Joseph Peter Calleja, Manila
Updated: August 24, 2021 06:24 AM GMT
A volunteer administers the Sinovac Covid-19 vaccine to tricycle drivers during a vaccination drive for economic frontliners, organised by the vice president's office and city government, in Manila on July 20. (Photo: AFP)
A Philippine archdiocese has issued a letter to clergymen and churchgoers urging them to set aside doubts over the alleged use of aborted fetal cells in the manufacture of Covid-19 jabs and to get vaccinated.
Cagayan de Oro Archdiocese in northern Mindanao said it wants its clergy, religious and churchgoers to receive vaccines amid soaring cases of Covid in the country caused by the Delta variant.
“The Congregation for the Doctrine of the Faith in December 2020 declared that vaccination is morally acceptable against the Covid-19 virus,” Archbishop Jose Cabantan of Cagayan de Oro said in the Aug. 23 letter.
“All vaccines recognized as clinically safe and effective can be used in good conscience with certain knowledge that their use does not constitute formal cooperation with abortion from which the cells used in some aspects of research and production of the vaccine may derive.”

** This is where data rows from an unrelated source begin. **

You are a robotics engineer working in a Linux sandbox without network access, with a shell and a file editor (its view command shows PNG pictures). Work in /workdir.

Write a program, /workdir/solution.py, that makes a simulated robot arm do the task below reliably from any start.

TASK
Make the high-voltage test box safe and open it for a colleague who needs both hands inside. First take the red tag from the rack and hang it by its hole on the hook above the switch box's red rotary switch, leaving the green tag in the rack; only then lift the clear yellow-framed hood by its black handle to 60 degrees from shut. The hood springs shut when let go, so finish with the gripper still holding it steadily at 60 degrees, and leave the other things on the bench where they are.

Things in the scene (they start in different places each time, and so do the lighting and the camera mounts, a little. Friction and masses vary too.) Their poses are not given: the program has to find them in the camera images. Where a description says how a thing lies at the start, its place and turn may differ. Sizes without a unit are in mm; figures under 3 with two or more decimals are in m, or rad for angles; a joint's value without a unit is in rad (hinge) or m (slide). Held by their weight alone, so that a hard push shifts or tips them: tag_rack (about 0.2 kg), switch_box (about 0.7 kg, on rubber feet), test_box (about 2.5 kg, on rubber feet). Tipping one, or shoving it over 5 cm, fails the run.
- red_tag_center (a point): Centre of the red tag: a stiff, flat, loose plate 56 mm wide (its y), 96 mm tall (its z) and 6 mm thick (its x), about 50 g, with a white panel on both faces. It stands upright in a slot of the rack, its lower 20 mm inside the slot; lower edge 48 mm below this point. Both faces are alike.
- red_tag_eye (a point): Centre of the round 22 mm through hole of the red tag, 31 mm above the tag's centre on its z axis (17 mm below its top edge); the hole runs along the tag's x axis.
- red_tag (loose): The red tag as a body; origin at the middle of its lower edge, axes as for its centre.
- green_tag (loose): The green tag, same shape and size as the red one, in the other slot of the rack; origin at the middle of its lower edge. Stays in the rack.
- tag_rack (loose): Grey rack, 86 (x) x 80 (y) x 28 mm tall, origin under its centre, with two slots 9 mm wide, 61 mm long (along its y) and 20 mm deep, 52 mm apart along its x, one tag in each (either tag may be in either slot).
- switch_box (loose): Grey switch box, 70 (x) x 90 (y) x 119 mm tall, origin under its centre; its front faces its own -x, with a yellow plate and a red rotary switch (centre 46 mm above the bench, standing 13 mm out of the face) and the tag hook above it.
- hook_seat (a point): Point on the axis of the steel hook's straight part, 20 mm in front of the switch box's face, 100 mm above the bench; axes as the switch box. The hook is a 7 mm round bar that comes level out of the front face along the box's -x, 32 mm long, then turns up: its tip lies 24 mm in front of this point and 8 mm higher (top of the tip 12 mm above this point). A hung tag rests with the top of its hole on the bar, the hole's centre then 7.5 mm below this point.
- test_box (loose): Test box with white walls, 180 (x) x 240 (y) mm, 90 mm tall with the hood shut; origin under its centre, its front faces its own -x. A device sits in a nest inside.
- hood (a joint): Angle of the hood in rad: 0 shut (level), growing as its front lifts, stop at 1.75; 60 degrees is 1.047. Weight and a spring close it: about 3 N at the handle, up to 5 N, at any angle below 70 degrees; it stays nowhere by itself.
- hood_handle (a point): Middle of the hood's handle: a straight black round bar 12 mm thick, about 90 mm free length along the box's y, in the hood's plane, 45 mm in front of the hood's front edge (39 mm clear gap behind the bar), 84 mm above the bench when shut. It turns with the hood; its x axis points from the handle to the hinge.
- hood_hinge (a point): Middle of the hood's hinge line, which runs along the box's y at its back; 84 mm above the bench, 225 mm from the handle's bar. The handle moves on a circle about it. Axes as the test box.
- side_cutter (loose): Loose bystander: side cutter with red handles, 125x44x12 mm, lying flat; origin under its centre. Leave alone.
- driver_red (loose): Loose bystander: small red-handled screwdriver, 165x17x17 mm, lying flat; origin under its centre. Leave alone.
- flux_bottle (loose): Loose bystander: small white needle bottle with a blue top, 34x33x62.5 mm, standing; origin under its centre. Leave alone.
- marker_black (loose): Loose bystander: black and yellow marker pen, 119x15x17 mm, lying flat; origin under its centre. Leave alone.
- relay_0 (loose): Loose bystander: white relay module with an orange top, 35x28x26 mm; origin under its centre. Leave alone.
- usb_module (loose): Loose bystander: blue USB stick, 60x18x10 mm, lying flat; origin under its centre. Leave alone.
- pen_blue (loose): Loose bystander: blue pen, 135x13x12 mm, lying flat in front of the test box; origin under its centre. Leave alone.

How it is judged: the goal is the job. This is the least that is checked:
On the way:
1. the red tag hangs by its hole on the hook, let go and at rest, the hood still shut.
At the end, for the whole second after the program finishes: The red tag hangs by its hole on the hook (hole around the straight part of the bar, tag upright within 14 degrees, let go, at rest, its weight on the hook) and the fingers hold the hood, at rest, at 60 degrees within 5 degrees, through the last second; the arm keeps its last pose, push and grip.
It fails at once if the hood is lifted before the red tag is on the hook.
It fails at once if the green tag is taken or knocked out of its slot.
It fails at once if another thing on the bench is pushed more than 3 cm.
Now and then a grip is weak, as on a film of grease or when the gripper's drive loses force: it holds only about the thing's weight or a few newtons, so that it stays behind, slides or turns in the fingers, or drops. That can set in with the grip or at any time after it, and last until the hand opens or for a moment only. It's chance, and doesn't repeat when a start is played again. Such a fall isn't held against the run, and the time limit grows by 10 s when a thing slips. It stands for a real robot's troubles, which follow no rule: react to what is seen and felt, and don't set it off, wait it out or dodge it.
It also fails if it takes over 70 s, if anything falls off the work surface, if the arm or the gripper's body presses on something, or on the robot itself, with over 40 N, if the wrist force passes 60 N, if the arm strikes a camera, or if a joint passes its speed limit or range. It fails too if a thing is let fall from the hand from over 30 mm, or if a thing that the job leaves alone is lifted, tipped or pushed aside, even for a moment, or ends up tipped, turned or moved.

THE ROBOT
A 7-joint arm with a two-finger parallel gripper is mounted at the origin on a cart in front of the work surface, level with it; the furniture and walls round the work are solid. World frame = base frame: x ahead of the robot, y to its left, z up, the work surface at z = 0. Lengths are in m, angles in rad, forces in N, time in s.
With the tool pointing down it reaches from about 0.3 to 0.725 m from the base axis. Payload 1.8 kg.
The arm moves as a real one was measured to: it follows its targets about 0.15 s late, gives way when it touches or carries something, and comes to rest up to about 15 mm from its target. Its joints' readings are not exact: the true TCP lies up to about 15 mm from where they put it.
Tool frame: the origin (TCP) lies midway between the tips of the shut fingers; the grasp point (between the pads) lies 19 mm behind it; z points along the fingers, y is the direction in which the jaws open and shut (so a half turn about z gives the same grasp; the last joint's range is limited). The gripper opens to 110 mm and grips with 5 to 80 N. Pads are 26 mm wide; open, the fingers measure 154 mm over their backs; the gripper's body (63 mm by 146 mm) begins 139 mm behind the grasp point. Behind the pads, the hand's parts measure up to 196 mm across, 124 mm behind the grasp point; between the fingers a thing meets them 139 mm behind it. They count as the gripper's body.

He said that in the absence of a means to prevent the pandemic, the common good requires vaccination, especially to protect the most vulnerable.
“Vaccination is not just to protect one’s own health but also to promote good within society. Thus, the act of vaccination can be 'an act of charity … an act of love of our neighbor and part of our moral responsibility for the common good,'" said Archbishop Cabantan, quoting a statement from the United States Conference of Catholic Bishops.
Vaccines are a profound way of promoting common good and caring for each other, especially the most vulnerable
The archdiocese’s letter followed rumors circulating in the Philippines that receiving a Covid-19 vaccine was immoral.
Anti-abortion groups have raised ethical objections to the vaccines alleging they were manufactured using cells derived from human fetuses aborted decades ago.
The archdiocese, however, said that Pope Francis has spoken on the morality of receiving the vaccines, saying it is a “moral obligation.”
It said vaccines are a sign of hope to end the pandemic to benefit the poor.
“Vaccines are a profound way of promoting common good and caring for each other, especially the most vulnerable. He [the pope] added it is an act of love for oneself, for one’s family and friends and for the people,” the archbishop added.
He also called for fair distribution of vaccines, especially in depressed areas among those who cannot afford Covid treatment.
As of Aug. 23, the Philippines had recorded 1.84 million Covid-19 cases with 31, 810 deaths, according to government figures.